Secondly, in the statement of the deputy director of policy of the Identity and Passport Service, which is annexed to the report of the Joint Committee on the Bill—it was a pre-scrutiny report published in the middle of October—it was made clear that, although all cardholders had been warned that the cards would be made null and void by the passage of the Bill, there was no reference to non-repayment of the fee. It is very simple: if you knew about all of this—and the vast majority of the public did not—there was still nothing about repayment of the fee.

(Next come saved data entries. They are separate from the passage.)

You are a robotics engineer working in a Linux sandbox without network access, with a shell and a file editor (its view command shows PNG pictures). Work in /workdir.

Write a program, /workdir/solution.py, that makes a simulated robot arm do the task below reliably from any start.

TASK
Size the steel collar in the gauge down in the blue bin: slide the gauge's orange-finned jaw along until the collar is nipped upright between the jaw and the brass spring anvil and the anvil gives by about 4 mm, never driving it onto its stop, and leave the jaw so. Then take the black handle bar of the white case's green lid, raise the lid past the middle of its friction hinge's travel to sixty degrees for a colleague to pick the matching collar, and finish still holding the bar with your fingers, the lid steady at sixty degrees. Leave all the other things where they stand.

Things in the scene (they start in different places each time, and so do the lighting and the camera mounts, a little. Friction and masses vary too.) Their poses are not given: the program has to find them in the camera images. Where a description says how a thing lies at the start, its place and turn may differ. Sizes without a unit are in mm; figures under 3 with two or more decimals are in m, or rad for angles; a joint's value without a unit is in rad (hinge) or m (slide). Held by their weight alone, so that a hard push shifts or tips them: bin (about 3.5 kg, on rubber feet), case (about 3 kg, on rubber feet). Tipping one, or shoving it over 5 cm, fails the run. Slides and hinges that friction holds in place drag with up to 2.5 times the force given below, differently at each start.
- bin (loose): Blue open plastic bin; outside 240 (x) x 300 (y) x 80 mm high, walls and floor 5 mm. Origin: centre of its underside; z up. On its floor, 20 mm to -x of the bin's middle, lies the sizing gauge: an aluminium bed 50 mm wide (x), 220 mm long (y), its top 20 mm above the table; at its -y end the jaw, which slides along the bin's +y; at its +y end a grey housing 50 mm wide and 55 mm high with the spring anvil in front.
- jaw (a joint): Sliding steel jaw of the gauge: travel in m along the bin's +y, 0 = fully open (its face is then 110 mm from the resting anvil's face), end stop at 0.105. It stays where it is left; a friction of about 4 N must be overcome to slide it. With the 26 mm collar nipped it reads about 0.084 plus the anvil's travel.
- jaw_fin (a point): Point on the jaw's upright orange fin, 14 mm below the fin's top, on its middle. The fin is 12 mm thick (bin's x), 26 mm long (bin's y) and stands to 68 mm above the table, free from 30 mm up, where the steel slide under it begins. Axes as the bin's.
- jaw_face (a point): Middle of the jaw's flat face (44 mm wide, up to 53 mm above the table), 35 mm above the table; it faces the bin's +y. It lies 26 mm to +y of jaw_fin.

Then we come to the argument which is to be found at page 20 of the Joint Committee report:

“Comment has been raised that the absence of a refund provision in the Bill is denying cardholders access to safeguards set out in consumer protection legislation. However, an ID card would not be considered as a consumer good. That is because the issue and the holding of an ID card are not considered to be in the nature of a consumer transaction and a sale of goods”.

That, again, comes from the deputy director of policy at the Identity and Passport Service. That is his view. As a lawyer, I am extremely dubious about the reasoning. It seems to me that there was a sale and purchase of goods; namely, a card. I do not see any reason why this should be taken out of the normal consumer protection legislation. Even if it is, surely it is bizarre for this Government, who are committed to fairness—and I am passionately committed to fairness—to resile from the general standard that prevails by law between consumers and suppliers, between purchasers and sellers, on the basis that there is no strictly narrow legal requirement under legislation to do so. Surely we should be a model and satisfy the spirit of all that consumer protection legislation.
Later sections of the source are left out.